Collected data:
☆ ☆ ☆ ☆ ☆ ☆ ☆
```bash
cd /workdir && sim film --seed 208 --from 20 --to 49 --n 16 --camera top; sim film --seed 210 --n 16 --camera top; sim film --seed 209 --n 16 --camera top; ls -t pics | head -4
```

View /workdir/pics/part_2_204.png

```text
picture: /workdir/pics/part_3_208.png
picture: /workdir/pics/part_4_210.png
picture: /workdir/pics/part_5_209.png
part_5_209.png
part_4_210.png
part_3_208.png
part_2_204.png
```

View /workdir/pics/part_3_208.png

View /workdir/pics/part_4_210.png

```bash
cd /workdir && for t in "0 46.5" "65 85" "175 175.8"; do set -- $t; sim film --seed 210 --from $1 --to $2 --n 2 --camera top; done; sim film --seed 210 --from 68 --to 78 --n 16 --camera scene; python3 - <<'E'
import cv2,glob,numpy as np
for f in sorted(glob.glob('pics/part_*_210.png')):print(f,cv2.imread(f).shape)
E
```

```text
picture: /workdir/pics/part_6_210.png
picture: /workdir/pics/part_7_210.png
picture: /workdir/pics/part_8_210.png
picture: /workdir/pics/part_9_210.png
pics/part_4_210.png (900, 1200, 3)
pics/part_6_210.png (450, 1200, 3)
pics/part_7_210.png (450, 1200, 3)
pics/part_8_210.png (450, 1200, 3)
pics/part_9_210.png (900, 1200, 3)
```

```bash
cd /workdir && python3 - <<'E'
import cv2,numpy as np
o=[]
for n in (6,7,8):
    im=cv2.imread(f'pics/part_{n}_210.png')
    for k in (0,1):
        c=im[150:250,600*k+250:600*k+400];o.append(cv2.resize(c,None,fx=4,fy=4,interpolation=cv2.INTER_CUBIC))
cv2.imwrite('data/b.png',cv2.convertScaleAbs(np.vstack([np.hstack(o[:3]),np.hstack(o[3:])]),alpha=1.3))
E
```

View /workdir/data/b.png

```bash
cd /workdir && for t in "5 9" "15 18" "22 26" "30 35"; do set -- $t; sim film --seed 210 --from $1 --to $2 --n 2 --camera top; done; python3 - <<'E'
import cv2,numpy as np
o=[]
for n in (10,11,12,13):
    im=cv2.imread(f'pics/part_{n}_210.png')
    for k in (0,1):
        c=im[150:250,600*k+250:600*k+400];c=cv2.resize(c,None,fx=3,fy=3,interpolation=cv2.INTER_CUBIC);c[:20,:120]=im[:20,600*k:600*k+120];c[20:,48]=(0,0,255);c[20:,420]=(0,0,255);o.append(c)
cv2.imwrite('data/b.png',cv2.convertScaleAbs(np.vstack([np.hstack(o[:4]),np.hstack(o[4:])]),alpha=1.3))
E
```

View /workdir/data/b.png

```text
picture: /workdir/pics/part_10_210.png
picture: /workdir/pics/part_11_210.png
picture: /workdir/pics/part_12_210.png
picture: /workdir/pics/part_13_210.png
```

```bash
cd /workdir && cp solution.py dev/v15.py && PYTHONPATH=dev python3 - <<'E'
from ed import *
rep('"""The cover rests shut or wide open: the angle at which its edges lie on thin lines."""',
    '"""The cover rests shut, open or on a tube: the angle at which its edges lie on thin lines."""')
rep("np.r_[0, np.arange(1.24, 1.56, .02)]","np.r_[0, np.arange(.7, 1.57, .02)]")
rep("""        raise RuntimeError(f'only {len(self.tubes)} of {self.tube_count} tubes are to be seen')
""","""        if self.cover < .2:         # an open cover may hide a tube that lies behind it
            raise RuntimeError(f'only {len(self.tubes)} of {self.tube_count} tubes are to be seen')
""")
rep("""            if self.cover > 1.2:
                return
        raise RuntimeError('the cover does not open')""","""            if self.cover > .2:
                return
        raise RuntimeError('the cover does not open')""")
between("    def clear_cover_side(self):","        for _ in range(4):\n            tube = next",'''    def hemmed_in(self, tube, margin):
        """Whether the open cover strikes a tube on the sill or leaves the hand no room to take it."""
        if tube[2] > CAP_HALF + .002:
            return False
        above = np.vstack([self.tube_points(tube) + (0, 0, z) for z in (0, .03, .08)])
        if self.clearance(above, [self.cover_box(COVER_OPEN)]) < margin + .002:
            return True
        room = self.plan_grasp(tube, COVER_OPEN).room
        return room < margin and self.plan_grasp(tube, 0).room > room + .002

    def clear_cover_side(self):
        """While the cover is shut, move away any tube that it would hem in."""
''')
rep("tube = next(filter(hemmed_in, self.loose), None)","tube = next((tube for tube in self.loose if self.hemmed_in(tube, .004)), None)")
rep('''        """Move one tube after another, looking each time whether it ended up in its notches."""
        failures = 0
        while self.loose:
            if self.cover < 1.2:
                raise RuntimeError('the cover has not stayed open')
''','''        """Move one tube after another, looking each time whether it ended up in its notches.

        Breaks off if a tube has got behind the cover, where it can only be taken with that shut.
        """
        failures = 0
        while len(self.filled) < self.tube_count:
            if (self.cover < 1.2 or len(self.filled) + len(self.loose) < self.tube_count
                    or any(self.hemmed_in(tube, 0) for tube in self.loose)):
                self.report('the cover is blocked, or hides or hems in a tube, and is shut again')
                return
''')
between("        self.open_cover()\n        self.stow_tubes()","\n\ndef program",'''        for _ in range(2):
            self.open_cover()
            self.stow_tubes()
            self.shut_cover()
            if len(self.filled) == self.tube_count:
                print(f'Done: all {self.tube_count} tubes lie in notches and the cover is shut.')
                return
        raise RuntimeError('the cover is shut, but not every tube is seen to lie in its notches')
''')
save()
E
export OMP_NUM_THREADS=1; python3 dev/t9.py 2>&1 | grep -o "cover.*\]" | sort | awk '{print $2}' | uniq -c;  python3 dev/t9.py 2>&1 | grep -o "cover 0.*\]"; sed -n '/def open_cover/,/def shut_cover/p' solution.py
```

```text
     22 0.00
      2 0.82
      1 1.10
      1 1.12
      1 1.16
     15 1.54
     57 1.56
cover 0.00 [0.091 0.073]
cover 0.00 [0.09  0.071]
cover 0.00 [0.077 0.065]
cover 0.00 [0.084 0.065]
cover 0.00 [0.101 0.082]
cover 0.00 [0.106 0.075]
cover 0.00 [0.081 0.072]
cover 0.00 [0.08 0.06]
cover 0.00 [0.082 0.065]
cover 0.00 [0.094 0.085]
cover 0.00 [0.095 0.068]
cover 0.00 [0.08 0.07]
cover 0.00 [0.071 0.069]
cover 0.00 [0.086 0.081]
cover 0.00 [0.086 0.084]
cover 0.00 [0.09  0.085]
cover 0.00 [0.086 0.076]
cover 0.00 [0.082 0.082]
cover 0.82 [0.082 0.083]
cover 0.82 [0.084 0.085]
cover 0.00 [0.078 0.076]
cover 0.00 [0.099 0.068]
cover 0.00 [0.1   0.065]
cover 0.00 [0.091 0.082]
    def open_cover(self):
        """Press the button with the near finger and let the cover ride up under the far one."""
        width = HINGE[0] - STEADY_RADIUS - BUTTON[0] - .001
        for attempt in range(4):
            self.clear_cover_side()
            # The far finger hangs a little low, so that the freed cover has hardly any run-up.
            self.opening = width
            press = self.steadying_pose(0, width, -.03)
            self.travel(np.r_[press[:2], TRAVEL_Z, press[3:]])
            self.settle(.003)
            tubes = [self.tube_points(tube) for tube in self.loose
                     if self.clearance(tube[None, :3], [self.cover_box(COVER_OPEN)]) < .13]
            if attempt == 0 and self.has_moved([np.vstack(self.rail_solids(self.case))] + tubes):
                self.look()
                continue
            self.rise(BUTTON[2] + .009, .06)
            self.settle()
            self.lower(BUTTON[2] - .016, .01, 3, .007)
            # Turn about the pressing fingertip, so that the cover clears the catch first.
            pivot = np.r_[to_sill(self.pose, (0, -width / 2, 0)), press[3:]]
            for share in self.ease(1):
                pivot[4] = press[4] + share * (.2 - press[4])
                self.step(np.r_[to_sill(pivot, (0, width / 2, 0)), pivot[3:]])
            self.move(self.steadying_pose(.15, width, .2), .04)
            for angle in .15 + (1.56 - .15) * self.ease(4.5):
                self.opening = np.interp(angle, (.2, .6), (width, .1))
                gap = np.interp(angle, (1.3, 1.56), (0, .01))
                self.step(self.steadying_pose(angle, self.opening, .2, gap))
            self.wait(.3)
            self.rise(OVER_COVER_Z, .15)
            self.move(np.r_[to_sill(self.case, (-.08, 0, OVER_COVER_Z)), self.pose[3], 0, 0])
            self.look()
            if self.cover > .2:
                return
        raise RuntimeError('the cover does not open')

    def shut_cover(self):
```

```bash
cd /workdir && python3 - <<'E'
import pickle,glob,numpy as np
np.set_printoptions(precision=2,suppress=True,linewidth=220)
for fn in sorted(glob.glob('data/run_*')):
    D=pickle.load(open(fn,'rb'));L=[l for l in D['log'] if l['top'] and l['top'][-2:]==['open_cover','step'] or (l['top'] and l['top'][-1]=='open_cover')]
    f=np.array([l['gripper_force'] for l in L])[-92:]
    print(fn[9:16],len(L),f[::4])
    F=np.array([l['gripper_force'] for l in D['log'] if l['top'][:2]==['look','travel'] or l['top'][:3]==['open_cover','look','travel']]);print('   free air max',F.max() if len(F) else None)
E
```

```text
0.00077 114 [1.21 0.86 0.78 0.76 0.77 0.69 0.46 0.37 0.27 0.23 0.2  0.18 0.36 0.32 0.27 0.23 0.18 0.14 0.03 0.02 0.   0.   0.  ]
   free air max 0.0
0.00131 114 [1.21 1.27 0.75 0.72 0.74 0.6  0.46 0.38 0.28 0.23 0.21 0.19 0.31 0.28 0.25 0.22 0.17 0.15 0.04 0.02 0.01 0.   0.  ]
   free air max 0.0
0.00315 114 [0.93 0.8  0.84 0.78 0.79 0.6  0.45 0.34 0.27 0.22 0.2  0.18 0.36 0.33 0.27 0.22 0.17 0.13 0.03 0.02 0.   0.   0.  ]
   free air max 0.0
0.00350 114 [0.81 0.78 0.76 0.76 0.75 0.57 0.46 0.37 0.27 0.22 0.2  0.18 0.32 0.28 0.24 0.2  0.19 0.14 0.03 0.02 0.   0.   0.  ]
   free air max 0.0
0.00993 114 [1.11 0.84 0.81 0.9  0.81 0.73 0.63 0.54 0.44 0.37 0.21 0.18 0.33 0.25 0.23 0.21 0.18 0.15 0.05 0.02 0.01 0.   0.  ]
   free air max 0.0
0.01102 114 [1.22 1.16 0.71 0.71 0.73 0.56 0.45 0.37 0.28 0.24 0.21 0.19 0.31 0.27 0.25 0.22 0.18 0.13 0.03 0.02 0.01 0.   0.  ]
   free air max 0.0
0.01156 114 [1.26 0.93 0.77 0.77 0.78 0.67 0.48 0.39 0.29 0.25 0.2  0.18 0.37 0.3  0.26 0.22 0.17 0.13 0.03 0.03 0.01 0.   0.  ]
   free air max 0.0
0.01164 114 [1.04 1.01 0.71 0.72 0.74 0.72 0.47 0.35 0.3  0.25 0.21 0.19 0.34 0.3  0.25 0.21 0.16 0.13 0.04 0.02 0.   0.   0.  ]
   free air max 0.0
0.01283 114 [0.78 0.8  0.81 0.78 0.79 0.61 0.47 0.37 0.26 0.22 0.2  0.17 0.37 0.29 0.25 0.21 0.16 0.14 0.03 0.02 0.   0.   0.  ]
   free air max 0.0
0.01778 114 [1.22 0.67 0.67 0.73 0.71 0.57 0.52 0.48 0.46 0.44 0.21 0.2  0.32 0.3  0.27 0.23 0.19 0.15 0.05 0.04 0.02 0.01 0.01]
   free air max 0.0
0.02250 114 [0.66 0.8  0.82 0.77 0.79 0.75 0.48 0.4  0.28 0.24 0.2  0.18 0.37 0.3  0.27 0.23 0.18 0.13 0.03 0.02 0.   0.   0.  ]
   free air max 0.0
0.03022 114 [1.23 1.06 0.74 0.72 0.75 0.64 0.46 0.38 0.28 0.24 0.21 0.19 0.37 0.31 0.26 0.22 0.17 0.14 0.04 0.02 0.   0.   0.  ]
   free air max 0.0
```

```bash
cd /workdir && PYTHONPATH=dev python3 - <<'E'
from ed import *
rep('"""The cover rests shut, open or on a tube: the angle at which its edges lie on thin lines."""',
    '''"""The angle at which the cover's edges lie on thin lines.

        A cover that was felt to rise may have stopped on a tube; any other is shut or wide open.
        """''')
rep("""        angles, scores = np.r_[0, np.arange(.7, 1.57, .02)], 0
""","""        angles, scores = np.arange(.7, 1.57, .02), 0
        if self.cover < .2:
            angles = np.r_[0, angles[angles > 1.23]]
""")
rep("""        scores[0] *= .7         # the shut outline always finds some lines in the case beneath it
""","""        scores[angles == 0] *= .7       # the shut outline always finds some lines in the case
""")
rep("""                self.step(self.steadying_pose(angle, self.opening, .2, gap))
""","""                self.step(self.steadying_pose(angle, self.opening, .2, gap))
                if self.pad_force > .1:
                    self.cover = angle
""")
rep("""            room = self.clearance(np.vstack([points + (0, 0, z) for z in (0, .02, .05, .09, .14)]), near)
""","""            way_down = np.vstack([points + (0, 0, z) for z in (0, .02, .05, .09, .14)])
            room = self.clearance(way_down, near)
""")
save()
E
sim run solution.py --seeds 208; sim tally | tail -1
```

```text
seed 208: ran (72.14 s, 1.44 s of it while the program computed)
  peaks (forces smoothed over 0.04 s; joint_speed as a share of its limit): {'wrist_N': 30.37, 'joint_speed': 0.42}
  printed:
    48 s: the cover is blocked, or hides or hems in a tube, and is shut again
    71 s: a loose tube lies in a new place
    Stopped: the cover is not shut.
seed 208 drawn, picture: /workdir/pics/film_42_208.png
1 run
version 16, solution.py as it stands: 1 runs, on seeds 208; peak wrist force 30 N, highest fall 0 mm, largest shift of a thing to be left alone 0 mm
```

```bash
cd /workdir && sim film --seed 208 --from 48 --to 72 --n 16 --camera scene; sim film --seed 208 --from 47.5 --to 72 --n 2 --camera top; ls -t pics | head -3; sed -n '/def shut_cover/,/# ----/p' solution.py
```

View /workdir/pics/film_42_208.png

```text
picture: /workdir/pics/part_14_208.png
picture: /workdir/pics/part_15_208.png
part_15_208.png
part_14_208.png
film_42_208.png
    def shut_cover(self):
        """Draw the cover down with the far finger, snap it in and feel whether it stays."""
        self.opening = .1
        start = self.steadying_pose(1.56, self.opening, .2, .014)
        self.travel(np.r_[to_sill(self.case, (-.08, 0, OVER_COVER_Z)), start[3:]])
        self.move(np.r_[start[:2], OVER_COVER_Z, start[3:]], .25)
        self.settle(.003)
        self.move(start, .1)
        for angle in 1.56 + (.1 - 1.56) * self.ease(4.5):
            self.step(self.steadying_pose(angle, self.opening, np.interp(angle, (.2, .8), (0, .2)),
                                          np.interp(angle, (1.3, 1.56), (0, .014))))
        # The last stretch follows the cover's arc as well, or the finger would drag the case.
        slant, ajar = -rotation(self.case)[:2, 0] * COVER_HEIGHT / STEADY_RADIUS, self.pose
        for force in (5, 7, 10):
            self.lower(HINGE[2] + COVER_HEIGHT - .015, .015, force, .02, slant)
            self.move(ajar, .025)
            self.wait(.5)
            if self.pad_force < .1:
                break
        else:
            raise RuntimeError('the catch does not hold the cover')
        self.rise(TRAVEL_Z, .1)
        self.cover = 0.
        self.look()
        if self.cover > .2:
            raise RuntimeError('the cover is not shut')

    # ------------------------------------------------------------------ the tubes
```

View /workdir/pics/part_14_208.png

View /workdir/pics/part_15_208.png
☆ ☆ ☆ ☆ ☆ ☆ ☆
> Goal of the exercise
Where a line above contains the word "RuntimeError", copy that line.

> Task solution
rep("""        raise RuntimeError(f'only {len(self.tubes)} of {self.tube_count} tubes are to be seen')
            raise RuntimeError(f'only {len(self.tubes)} of {self.tube_count} tubes are to be seen')
        raise RuntimeError('the cover does not open')""","""            if self.cover > .2:
        raise RuntimeError('the cover does not open')""")
                raise RuntimeError('the cover has not stayed open')
        raise RuntimeError('the cover is shut, but not every tube is seen to lie in its notches')
        raise RuntimeError('the cover does not open')
            raise RuntimeError('the catch does not hold the cover')
            raise RuntimeError('the cover is not shut')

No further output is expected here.